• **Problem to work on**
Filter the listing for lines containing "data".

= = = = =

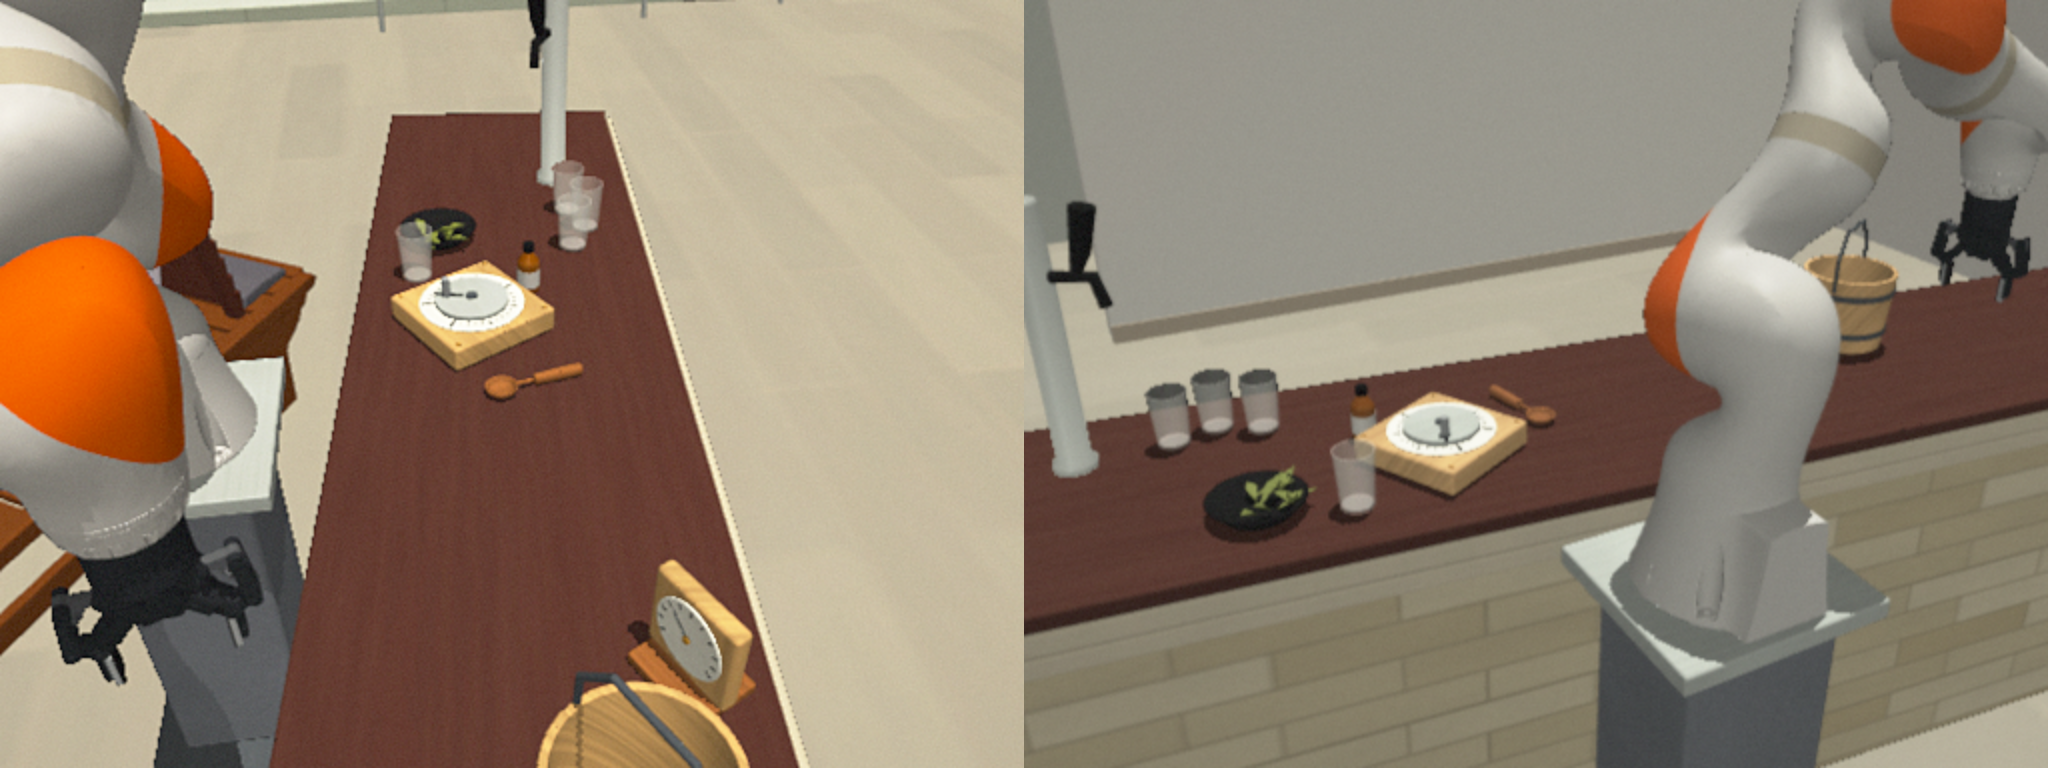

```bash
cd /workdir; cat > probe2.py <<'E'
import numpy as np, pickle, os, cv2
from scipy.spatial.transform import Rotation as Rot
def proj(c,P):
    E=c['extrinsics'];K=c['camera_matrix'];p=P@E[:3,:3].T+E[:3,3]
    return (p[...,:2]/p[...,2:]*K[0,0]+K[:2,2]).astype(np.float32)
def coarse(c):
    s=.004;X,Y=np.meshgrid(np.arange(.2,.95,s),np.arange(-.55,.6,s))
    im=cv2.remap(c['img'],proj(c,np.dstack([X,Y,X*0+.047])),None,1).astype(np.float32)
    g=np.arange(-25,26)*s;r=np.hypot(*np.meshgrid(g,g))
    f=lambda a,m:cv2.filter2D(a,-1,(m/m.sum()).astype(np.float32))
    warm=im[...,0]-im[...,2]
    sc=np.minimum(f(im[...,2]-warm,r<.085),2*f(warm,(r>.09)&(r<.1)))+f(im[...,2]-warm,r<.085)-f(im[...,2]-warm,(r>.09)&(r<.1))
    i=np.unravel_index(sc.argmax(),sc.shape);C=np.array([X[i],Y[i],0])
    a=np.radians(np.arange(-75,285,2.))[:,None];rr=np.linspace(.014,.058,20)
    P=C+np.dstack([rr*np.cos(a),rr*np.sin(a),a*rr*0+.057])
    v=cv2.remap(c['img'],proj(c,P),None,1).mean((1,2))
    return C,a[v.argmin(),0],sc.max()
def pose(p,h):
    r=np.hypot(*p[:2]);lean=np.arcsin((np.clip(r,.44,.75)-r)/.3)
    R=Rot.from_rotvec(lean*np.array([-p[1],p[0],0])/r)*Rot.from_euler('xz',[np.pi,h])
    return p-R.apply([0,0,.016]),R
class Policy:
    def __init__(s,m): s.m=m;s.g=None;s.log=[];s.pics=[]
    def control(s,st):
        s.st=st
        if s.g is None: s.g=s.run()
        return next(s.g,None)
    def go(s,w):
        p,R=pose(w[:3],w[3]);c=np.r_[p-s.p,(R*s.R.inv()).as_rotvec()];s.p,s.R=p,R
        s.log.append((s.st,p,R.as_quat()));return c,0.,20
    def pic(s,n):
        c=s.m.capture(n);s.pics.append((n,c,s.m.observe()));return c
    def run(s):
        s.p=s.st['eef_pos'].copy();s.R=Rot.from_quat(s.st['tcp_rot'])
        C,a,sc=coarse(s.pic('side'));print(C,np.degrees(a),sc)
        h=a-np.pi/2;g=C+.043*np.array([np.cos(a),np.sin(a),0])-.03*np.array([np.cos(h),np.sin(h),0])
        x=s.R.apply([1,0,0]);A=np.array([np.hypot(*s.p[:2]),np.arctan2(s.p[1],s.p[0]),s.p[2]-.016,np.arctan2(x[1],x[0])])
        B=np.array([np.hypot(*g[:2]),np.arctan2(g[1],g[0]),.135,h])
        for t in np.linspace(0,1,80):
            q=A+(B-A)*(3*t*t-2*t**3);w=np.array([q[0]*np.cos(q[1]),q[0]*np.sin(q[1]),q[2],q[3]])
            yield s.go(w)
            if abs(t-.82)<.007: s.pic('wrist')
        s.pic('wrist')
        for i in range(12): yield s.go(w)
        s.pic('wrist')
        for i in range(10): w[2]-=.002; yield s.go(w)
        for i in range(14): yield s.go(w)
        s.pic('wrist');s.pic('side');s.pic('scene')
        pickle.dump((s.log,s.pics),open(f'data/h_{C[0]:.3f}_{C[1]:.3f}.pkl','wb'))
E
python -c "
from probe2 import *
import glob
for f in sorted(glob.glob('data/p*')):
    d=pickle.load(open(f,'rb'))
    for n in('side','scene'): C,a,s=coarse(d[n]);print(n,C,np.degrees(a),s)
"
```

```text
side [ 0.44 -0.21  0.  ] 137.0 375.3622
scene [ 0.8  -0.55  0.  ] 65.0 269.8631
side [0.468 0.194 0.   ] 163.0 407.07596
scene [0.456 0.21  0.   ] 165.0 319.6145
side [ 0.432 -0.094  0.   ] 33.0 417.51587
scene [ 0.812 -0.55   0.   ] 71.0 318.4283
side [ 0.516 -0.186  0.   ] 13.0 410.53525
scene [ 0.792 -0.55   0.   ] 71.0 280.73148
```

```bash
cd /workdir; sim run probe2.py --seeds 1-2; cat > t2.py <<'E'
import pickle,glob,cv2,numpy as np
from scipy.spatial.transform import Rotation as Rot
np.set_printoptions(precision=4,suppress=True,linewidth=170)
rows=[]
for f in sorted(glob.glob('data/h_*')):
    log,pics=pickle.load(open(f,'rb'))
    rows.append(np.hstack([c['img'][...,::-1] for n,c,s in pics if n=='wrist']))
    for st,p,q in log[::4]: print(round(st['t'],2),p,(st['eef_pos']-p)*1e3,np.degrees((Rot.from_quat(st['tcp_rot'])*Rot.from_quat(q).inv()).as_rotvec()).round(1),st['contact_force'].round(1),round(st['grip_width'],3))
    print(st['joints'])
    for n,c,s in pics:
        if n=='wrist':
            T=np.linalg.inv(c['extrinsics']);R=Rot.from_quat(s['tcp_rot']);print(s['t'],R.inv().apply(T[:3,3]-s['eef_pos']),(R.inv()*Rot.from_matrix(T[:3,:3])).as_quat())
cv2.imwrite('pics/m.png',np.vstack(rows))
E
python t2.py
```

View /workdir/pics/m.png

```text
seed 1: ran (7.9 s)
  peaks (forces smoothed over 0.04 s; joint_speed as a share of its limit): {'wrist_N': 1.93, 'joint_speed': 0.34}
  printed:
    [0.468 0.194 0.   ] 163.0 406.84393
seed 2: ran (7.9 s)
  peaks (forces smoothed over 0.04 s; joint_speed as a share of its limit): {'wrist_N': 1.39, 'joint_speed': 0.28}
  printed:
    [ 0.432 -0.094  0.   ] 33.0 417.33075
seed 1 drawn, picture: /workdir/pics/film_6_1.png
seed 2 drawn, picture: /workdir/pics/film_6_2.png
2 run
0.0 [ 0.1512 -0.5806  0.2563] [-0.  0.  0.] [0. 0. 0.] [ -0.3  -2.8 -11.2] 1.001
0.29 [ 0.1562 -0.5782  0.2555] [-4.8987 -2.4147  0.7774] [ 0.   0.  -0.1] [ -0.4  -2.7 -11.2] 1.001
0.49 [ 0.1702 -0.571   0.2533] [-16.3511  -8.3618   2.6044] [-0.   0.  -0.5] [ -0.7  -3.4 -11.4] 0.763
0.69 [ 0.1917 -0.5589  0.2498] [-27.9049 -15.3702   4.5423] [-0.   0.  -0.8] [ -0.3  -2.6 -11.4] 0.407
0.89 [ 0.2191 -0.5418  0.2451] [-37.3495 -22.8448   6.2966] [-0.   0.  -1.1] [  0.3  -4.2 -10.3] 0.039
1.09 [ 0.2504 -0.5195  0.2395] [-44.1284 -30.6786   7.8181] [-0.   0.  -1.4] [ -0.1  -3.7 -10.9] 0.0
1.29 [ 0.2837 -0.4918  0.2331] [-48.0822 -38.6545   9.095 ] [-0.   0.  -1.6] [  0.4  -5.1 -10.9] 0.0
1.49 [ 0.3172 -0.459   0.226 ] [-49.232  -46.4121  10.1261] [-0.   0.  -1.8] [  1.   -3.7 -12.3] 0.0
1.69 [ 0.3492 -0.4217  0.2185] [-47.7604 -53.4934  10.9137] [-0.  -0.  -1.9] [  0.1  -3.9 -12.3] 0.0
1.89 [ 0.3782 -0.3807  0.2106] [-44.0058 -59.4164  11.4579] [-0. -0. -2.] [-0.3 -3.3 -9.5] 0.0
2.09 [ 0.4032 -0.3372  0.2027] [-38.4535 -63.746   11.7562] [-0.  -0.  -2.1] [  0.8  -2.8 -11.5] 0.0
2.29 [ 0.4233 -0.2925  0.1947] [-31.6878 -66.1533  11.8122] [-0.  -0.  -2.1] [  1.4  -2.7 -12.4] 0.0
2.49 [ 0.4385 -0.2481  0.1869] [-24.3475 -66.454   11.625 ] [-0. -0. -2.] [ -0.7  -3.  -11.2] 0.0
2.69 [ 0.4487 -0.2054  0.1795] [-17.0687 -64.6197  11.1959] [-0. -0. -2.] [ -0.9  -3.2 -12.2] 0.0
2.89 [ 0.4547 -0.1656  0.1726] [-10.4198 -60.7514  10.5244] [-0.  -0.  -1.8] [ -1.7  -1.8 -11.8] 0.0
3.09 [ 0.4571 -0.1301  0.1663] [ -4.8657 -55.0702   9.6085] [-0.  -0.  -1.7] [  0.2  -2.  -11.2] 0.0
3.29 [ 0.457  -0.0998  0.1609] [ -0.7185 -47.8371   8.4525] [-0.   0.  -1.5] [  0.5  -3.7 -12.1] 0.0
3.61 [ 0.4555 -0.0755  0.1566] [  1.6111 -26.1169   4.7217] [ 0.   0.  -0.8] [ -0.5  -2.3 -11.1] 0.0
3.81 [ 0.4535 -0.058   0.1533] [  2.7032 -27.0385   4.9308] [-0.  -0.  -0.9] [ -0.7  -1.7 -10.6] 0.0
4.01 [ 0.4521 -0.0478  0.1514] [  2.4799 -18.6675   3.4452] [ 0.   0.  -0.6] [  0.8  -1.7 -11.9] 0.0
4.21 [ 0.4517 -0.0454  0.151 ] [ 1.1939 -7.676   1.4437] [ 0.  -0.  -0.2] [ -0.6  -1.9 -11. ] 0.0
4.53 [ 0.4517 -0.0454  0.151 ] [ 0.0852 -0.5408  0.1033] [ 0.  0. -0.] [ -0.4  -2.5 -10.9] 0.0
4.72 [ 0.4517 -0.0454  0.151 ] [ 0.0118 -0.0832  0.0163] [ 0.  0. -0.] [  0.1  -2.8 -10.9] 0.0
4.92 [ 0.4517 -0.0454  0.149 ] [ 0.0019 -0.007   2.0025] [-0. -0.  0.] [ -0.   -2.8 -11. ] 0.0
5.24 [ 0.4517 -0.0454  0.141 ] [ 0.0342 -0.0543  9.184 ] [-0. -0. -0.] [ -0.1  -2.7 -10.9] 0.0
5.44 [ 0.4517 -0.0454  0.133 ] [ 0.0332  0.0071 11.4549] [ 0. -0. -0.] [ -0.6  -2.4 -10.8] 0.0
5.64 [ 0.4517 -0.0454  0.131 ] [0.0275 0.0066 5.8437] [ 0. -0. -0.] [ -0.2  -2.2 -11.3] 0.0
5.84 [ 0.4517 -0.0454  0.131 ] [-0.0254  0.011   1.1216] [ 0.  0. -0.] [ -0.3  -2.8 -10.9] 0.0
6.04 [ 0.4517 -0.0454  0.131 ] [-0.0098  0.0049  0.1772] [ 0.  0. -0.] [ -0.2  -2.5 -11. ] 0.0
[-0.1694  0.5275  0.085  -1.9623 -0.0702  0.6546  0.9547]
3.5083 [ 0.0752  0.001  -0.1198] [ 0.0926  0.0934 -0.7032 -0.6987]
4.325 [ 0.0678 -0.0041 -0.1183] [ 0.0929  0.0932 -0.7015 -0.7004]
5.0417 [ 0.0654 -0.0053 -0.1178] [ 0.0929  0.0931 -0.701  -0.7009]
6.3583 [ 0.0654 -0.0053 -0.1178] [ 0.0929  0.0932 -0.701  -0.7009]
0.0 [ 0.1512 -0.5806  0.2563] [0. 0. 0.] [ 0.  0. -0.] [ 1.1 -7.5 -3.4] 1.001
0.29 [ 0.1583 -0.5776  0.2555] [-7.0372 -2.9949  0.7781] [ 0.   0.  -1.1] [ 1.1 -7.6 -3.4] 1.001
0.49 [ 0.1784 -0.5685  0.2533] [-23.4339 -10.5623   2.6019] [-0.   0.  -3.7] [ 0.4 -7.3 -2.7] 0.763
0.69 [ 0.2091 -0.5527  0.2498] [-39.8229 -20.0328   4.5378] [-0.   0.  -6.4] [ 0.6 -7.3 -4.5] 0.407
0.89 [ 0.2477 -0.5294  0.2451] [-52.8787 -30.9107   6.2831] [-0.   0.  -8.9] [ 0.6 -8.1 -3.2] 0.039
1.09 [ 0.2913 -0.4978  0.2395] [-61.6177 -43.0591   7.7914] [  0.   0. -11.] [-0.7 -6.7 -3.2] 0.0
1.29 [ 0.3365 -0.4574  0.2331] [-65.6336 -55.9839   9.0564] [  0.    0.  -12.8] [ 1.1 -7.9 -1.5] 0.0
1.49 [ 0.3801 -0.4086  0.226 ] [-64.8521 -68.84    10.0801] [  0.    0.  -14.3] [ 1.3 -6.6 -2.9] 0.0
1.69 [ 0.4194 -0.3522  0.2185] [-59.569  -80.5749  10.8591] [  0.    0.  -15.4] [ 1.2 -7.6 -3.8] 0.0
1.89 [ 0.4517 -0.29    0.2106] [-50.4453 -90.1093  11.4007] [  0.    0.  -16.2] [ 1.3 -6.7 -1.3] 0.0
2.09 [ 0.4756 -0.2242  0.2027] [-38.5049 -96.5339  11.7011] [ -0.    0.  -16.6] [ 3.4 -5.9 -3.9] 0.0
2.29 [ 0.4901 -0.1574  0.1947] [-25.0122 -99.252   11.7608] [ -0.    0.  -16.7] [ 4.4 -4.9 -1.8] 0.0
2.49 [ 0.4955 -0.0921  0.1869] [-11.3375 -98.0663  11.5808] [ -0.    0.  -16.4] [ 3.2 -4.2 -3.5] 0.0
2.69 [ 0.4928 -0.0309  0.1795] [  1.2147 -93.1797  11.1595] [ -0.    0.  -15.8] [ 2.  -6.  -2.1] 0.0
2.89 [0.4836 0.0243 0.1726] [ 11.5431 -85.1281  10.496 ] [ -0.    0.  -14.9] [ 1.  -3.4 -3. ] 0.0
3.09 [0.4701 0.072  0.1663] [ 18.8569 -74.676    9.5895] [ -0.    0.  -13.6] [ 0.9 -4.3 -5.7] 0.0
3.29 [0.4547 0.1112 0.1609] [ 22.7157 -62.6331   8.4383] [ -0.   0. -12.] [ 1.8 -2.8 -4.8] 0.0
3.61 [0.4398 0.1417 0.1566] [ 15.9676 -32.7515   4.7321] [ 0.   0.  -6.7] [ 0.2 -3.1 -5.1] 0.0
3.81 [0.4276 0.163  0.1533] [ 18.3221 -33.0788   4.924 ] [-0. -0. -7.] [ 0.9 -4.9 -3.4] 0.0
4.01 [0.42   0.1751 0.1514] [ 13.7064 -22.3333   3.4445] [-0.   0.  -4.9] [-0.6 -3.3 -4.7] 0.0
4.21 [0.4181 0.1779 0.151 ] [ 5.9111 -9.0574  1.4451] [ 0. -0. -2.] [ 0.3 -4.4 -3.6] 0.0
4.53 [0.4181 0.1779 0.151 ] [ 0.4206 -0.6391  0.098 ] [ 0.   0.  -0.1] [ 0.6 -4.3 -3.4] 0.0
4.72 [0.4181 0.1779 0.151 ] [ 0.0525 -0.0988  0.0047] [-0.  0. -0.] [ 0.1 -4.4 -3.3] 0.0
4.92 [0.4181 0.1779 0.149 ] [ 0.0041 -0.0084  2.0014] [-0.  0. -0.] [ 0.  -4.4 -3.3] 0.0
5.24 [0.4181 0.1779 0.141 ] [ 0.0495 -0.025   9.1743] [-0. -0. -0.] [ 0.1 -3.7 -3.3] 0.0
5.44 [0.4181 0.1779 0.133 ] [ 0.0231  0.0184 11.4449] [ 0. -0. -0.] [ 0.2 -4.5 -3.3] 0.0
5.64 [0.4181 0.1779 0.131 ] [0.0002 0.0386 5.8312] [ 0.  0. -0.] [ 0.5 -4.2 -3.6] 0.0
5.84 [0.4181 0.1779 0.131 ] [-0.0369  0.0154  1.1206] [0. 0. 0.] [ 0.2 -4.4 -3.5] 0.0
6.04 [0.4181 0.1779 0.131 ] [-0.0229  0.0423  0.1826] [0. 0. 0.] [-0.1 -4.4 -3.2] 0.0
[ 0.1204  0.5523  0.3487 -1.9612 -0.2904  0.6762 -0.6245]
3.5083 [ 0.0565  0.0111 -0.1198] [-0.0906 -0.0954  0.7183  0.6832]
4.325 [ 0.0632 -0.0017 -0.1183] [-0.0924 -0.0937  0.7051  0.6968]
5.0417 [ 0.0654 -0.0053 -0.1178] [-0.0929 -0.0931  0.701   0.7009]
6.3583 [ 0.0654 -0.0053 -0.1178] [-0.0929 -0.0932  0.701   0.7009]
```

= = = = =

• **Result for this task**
        pickle.dump((s.log,s.pics),open(f'data/h_{C[0]:.3f}_{C[1]:.3f}.pkl','wb'))
for f in sorted(glob.glob('data/p*')):
for f in sorted(glob.glob('data/h_*')):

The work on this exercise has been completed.